In Vacation, which arrives in theaters Wednesday, Ed Helms portrays Rusty Griswold, a bumbling suburban dad who sets off on a cross-country road trip from the Midwest to Southern California’s Wally World amusement park with his patiently exasperated wife (Christina Applegate) and two bickering sons in a souped-up station wagon. The character himself happens to be the son of a certain Clark Griswold: Chevy Chase’s suburban every-dad who similarly embarked on a trans-continental journey of discovery en famille with the young Rusty (then played by Anthony Michael Hall) in the hit 1983 comedy National Lampoon’s Vacation.

En route, the new Griswolds accidentally bathe in raw sewage, face down a murderous trucker and cringe through repeated sing-alongs to Seal’s lachrymose 1994 single “Kiss From a Rose.” They also warm to the charms of a glib Texan TV weatherman portrayed by Chris Hemsworth—the husband of Rusty’s sister Audrey (Leslie Mann)—in one of the summer’s funniest cameos and even encounter the elder Griswolds, Chase and Beverly D’Angelo, who lend the new Vacation iteration their implicit cosign.

Making their directorial debut, co-writer/directors John Francis Daley and Jonathan Goldstein (the screenwriters behind such films as The Incredible Burt Wonderstone and Horrible Bosses who recently landed the job rebooting the next Spider-Man movie) discuss why the time is right to resurrect the Vacation franchise and attempt to explain the whats and whys of Hemsworth’s character’s gigantic prosthetic penis.

ENTERTAINMENT WEEKLY: Defend your reboot. Why a new Vacation? Why now?

JONATHAN GOLDSTEIN: I would ask you, why not? If we were making a remake, I would share your dubiousness. There have already been three sequels. Granted, it’s been a long time since the last one and none were as successful as the first. But because we approached it as a continuation, bringing it to a new generation with a grown up Rusty, it was a legitimate next step.

New Line Cinema presented you with this idea?

JOHN FRANCIS DALEY: Right. They came to us just to write it. We were excited to do that. When we were given the offer to direct, we made sure it was the movie we wanted to make so we weren’t facing the obvious hurdles.

JG: We knew we were taking on something that has a certain amount of baggage, no pun intended. People come to a new Vacation movie with a certain amount of resentment if they love the original. They feel this is sacrilegious to tamper with it. So we wanted to make sure this is respectful of the original. The first movie is a classic. But we also had to make a movie that stands on its own if you’re not familiar with the original.

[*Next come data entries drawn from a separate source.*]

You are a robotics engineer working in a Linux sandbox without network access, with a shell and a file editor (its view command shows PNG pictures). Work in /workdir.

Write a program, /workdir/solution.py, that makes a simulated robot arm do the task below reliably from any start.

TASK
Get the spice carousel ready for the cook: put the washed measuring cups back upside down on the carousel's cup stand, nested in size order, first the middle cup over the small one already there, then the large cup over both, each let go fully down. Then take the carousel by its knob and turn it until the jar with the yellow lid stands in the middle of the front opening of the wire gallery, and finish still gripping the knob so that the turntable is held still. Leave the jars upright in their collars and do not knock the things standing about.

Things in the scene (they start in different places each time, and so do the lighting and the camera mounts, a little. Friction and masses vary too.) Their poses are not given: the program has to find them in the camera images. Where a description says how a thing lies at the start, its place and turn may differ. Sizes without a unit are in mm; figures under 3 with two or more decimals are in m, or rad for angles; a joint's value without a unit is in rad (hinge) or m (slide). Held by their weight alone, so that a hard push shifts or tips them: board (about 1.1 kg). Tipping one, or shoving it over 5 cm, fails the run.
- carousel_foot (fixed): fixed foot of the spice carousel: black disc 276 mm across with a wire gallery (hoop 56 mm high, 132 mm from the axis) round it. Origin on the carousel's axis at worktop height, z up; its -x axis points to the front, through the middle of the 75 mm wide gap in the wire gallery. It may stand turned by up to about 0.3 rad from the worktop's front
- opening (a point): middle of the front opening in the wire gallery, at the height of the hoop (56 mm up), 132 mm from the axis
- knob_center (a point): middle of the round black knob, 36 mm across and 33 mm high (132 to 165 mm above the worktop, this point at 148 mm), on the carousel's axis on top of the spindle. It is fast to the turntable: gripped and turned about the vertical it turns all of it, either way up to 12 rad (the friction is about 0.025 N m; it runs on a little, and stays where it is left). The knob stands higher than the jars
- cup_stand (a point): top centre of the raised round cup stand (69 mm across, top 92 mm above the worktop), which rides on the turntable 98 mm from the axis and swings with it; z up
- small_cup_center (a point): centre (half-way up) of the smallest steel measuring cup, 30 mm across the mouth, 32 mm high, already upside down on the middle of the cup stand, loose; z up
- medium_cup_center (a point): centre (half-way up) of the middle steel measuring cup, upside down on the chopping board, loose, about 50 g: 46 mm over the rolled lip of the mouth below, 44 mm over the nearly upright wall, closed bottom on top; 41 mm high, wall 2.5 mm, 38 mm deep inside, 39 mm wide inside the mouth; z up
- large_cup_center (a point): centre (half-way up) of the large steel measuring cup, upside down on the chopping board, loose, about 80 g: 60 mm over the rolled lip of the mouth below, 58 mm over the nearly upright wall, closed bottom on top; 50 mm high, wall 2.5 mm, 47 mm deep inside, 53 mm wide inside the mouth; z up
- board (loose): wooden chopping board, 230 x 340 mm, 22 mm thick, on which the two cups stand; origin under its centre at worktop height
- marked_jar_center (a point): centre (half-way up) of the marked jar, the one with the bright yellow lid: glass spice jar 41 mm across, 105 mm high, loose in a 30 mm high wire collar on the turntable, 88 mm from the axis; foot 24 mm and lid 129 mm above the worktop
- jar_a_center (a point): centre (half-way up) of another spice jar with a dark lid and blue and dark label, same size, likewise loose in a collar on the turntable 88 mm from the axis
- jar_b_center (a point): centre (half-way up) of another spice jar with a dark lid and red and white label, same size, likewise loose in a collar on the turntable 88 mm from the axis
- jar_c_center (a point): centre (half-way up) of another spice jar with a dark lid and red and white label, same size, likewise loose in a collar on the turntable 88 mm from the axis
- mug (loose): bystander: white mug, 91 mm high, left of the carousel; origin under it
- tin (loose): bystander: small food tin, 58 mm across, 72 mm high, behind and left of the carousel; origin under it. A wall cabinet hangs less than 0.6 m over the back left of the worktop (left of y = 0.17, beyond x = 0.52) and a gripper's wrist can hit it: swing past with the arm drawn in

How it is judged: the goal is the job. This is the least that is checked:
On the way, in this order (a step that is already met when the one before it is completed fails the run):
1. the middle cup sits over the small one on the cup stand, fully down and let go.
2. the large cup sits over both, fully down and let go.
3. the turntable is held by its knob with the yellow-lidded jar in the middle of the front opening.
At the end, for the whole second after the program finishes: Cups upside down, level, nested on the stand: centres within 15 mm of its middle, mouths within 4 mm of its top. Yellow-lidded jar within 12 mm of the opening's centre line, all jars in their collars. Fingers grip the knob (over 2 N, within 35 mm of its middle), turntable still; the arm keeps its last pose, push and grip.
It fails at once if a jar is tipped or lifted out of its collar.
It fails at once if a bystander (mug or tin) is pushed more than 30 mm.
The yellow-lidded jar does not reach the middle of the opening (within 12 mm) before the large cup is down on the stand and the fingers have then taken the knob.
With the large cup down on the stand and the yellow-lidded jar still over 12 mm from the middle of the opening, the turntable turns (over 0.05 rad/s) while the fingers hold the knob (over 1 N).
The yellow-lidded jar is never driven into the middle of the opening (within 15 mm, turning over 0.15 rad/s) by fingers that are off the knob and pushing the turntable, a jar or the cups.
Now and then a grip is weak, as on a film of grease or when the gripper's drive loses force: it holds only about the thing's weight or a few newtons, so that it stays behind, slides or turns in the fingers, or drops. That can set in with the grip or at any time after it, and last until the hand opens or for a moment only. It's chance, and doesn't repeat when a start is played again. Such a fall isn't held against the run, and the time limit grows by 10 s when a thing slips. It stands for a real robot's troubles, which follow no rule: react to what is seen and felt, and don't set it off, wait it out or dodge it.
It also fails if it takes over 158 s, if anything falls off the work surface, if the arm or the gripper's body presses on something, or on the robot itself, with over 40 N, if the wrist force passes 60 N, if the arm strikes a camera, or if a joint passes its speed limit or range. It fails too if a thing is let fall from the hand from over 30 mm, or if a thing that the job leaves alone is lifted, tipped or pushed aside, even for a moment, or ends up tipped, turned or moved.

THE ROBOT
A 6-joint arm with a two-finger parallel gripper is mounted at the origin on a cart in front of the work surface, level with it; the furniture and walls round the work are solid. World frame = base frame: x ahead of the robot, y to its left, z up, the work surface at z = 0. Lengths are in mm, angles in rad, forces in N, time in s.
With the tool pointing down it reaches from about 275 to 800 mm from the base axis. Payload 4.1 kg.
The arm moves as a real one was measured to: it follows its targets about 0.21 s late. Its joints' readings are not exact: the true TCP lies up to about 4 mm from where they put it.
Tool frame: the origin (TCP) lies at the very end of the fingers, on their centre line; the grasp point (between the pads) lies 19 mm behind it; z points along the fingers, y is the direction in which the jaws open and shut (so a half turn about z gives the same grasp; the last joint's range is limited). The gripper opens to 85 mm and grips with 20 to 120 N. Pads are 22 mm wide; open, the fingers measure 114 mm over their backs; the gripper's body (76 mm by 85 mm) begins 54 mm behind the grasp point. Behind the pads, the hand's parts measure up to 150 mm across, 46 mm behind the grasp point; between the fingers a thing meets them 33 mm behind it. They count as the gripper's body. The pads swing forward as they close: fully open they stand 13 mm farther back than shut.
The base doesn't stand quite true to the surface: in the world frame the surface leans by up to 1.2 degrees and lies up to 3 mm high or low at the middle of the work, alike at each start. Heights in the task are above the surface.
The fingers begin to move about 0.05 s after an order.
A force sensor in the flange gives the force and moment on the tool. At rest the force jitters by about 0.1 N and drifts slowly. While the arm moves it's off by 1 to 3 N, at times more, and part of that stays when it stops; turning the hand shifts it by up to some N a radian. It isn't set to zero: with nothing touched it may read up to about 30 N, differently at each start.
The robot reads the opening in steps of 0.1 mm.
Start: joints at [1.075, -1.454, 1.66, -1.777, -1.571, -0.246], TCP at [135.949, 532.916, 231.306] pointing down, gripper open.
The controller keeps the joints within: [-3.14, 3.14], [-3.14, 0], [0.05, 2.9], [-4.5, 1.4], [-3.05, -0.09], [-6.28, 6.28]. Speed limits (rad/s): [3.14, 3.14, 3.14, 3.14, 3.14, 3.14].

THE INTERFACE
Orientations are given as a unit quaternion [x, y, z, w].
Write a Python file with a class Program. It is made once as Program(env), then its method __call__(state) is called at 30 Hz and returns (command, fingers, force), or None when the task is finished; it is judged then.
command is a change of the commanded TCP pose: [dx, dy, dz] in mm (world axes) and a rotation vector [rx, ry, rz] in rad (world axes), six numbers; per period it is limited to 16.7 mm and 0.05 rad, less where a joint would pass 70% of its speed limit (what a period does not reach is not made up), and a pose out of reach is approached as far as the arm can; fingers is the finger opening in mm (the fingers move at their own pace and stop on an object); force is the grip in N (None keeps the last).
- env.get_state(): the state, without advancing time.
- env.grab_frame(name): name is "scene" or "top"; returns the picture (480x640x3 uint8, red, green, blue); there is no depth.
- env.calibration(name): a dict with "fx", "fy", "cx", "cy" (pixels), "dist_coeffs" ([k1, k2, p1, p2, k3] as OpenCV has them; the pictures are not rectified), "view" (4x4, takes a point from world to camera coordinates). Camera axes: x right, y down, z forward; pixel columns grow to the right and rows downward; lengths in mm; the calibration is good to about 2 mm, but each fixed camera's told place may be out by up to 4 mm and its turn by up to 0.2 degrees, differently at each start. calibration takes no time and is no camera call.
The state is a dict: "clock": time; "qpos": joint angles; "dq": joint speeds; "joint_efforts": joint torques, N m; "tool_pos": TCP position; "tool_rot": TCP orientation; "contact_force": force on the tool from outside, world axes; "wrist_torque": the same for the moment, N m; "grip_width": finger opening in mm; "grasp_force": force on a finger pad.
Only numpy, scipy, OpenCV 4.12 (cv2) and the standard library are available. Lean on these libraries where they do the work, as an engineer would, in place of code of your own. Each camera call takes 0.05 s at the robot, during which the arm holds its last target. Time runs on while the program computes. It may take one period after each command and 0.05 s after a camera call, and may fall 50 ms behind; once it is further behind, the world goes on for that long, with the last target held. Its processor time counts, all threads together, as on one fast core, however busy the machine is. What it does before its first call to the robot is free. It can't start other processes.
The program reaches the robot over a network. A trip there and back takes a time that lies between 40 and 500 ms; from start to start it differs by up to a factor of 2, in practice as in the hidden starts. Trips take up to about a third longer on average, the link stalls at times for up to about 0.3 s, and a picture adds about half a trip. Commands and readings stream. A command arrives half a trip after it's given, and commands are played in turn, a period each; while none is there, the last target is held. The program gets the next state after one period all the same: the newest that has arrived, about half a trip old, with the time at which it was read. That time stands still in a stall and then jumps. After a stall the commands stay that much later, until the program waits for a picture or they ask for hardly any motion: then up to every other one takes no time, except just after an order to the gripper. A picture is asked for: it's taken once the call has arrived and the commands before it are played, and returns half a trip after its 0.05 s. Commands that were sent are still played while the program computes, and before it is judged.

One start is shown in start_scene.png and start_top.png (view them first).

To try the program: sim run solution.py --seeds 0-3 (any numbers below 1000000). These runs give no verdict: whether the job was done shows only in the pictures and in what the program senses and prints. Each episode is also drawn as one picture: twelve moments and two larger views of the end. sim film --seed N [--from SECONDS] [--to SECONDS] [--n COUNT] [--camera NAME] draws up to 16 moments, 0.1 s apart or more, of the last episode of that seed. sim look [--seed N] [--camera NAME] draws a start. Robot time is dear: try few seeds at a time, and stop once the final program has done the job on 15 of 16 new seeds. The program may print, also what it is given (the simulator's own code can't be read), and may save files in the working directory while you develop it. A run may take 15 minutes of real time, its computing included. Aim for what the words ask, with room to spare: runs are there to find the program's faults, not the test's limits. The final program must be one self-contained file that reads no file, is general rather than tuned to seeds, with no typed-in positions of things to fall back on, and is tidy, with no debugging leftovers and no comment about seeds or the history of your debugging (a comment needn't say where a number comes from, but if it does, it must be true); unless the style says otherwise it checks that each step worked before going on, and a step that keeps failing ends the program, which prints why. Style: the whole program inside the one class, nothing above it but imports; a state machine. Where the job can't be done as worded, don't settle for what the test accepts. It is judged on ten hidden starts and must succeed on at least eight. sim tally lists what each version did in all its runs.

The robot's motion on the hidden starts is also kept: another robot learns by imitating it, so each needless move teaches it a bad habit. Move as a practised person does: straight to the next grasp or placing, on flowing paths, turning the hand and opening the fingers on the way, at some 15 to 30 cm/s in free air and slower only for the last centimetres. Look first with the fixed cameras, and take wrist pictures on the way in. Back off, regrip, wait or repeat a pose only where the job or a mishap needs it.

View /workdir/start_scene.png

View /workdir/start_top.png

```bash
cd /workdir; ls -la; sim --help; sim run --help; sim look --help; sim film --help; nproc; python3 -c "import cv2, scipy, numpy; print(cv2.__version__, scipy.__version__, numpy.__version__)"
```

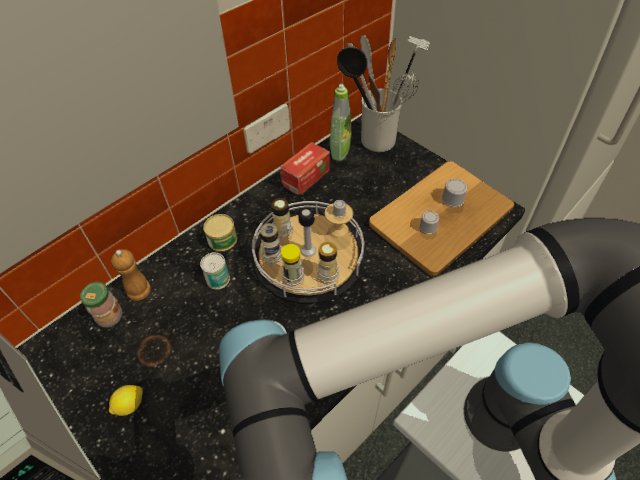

Hence, that scene where family is saying, “I don’t even remember the first Vacation.” You wanted to acknowledge the situation head on?

JG: Absolutely. That was the main cynicism we were up against making the movie. So as long as we told people we’re aware of it and just be patient, and watch the movie and enjoy it on its own merits, that was our own way of saying, “We know, we know, just give it a chance.”

Tell me about casting Ed Helms and Christina Applegate.

JFD: Ed is such a likeable actor. You forgive him so much. Even though he’s blundering through things and making some foolish mistakes because of who Ed is, you know it’s coming from a good-natured place.

JG: He’s a guy who’s trying to make his family whole and do right by them, to get to a place where everybody is happy and together.

Yet he’s quietly suppressing his rage.

JFD: Oh, absolutely. He realizes his intentions aren’t exactly selfless. He has this misguided notion that this trip will make everything all right and solve all the problems. His stubbornness to realize it’s never that easy is a fun thing to play with. And then Christina, she was such an incredible get for us. She’s one of the funniest working actors today.

JG: We tailored the part to her. We wanted to make sure there were layers to Debbie Griswold so she wasn’t just “the long suffering wife.” We learn she has a somewhat checkered past.

JFD: Just to give her a range of emotions and personality traits was so important. Because so often you see the wife character in one of these family movies standing on the sidelines and shaking her head but ultimately accepting her silly husband. We knew we had to do more than just that. But we liked the notion she was this completely different person in college and lived a very crazy life. Christina is kind of like that.

JG: She was Kelly Bundy and now she’s a mother and a responsible adult.

Meanwhile, I had no idea Chris Hemsworth had a sense of humor.

JFD: Well, to be totally honest, neither did we when we first hired him. It was New Line’s idea to have him and we were very excited about having this big movie star doing our movie. But we had no idea of the comedic range that he had. One of our concerns was he was going to go too broad with the character. And we’d have to spend the whole time trying to rein him in. It was such a relief to see he completely got it.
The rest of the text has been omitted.